En attendant une informatisation pour de vrai, la Direction nationale des archives a mis une équipe à disposition de l’Etat civil qui a classifié les actes des 10 dernières années, par nature, par année ou par mois. Puis, elle a promis des outils de numérisation.

Autre souci que l’Etat civil guinéen reste confronté, M. Souaré évoque l’existence des faussaires qui inondent la vie civile de faux actes, en imitant l’officier de l’Etat civil ou les juges.

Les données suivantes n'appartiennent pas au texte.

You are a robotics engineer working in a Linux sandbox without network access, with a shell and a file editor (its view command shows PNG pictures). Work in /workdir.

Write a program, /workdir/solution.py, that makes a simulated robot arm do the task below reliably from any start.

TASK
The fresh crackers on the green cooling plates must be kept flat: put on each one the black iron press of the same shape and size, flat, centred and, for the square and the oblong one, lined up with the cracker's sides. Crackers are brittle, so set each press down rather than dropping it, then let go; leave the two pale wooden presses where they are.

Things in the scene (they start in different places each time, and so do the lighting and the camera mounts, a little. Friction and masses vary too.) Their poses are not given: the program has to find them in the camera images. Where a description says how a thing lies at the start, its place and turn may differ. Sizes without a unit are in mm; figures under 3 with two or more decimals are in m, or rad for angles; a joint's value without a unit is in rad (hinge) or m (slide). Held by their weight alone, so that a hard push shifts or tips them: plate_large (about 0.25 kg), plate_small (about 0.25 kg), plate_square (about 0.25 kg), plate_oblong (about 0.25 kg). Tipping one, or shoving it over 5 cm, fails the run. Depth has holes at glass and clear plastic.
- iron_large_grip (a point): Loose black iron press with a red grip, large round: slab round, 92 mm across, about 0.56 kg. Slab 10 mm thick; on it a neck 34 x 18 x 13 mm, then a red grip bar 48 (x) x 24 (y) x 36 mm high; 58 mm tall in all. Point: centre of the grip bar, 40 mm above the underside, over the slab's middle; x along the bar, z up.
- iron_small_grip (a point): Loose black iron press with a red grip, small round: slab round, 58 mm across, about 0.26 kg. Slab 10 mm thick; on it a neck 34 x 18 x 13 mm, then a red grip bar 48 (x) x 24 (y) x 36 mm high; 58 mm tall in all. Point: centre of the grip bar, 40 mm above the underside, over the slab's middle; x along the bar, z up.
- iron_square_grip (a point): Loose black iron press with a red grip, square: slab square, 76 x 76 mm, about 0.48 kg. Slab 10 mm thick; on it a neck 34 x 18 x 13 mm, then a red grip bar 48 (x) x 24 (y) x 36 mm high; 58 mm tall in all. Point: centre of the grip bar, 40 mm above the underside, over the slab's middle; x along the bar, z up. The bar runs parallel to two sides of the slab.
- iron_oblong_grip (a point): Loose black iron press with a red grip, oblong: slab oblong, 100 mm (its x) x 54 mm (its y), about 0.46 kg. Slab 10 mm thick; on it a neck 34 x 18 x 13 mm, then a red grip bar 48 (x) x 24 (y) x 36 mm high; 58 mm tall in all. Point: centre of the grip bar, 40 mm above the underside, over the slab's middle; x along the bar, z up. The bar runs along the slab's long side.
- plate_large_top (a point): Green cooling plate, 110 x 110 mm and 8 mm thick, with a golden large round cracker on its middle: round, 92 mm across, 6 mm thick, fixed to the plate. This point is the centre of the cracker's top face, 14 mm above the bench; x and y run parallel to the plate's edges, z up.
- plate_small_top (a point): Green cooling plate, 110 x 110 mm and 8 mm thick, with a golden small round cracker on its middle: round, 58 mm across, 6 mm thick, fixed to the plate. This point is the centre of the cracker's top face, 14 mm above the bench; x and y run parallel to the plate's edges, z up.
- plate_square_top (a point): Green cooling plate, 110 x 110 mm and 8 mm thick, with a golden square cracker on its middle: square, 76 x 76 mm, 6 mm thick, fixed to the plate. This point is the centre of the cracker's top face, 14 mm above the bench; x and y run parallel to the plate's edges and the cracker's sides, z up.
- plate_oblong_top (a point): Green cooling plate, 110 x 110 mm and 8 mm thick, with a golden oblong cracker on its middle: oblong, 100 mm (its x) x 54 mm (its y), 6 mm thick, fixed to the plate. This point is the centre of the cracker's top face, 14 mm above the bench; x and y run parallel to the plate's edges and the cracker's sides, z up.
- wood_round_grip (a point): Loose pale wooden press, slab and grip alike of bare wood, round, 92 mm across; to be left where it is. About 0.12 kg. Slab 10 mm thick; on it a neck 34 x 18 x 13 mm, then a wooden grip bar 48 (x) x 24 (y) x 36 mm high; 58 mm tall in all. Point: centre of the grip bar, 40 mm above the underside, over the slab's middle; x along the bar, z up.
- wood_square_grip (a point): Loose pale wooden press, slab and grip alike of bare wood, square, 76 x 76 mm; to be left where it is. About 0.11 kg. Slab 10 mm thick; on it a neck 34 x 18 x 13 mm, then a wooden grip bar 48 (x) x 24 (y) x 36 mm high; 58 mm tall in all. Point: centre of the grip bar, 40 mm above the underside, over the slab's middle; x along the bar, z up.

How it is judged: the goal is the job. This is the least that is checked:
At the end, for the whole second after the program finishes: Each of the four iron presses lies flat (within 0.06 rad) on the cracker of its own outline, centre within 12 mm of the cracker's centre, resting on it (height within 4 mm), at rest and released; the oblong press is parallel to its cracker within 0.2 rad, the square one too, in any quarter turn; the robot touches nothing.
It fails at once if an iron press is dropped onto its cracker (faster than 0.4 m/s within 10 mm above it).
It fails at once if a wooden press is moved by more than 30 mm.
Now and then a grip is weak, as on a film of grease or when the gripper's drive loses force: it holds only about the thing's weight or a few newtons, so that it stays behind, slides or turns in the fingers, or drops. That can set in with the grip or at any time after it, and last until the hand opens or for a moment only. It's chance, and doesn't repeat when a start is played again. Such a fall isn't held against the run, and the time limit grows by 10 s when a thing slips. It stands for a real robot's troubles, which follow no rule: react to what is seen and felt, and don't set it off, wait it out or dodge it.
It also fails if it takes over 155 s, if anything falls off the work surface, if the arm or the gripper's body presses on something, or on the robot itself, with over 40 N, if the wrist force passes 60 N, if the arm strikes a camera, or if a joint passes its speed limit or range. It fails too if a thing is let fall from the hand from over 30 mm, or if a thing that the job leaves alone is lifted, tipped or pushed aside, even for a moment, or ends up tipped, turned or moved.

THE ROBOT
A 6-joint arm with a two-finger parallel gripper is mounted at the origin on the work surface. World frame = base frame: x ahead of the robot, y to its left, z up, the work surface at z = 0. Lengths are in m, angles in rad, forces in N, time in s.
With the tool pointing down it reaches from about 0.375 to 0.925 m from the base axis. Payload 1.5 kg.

« Ils sont partout les faussaires. Et si les victimes sont rattrapées du fait de ces faux documents, ils reviennent à la commune de dire que c’est là qu’ils ont fait faire leurs actes », dénonce-t-il avant de préciser : « nous, nous connaissons les codes de toutes les préfectures ou communes, dès qu’on voit un acte, on détecte s’il est vrai ou faux. Pendant ce temps, ils ont fait un passeport et d’autres documents avec ces faux actes, ils nous mettent dans des positions difficiles ».

Solutions à deux balles

Si les problèmes sont identifiés, il n’y a plus qu’à les solutionner. Mais, ce n’est pas gagné pour autant. L’Etat civil guinéen doit être sécurisé, informatisé, mais reste à l’image de la gouvernance globale.

« Nous demandons à l’Etat de moderniser l’Etat civil, en nous donnant des moyens informatiques et de prise en charge. Nous travaillons du lundi au lundi, nous n’avons pas de samedi ou dimanche, nous accorder au moins une prime spéciale. Parce que ce sont des heures supplémentaires. Avant tout, nous faisons un service social, on néglige beaucoup le coté économique », plaide M. Aliou Souaré.

En 2018, le ministère de l’Administration du territoire, à travers la Direction nationale de l’Etat Civil a commencé à mettre en œuvre un projet de sécurisation des registres de l’Etat Civil avec l’appui technique et financier de l’Union Européenne et de l’Unicef. Le ministre Bouréma Condé avait reconnu lors de la remise du registre que les faux actes décrédibilisent l’Etat.

« Le goulot d’étranglement qui entrave la bonne tenue du système de l’Etat Civil est la prolifération de registres d’état civil non-conformes aux standards internationaux, qui altère la qualité des actes et disqualifie la crédibilité de l’État. Nous recevons de toutes les ambassades et consulats à Conakry, des lots importants de papiers que l’on nous demande d’authentifier », avait reconnu le ministère de l’Administration du territoire.

Ce nouveau registre comportant quatre niveaux de sécurité devait entrer en vigueur en juin 2018 à partir de Nzérékoré. Il y a d’autres projets avec les malaisiens et les belges, mais cela ne suffit pas, l’implication de l’Etat, pour de vrai, est indispensable. Lors d’un forum économique tenu à Conakry, Carlos Lopez, professeur à l’Université du Cap, ancien secrétaire exécutif de la commission économique des Nations-Unies pour l’Afrique avait dit : « pour qu’un pays se développe, il doit maitriser son Etat civil ».

Une parole d’expert qui résume tout.